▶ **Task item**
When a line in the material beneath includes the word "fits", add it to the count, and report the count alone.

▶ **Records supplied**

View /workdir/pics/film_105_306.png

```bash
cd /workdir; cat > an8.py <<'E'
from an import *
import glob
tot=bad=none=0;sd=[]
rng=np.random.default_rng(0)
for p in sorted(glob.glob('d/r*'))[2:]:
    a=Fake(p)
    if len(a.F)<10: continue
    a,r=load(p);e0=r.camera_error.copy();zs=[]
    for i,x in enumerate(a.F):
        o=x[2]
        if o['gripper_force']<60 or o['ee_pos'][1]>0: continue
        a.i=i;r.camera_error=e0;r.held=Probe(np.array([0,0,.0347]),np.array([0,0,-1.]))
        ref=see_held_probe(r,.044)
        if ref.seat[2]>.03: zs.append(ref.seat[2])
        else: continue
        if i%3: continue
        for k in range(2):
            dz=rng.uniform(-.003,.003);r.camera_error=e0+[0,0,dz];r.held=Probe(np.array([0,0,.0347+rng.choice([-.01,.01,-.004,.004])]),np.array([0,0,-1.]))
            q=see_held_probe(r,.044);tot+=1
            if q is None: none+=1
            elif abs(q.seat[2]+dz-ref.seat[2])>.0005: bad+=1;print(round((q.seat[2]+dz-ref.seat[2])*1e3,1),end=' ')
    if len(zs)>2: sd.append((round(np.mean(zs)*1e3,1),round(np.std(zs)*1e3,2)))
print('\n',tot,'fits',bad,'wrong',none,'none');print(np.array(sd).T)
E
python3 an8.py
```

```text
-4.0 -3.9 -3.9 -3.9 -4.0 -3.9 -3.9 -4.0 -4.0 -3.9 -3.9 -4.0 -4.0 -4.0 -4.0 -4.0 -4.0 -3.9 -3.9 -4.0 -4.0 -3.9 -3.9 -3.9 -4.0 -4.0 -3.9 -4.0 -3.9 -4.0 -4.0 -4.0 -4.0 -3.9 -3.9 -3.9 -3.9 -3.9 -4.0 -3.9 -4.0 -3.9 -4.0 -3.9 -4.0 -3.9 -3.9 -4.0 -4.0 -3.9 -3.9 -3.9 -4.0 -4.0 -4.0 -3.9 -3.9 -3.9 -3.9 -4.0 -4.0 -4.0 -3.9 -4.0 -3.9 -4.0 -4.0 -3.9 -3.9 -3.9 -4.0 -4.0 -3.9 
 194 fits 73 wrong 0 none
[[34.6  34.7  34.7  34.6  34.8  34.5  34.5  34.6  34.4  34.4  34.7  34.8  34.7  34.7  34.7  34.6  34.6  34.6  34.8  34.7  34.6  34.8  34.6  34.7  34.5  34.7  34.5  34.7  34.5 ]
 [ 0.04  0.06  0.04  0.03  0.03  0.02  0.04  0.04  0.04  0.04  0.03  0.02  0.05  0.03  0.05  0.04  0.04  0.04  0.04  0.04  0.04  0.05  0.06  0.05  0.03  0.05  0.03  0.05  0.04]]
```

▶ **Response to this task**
2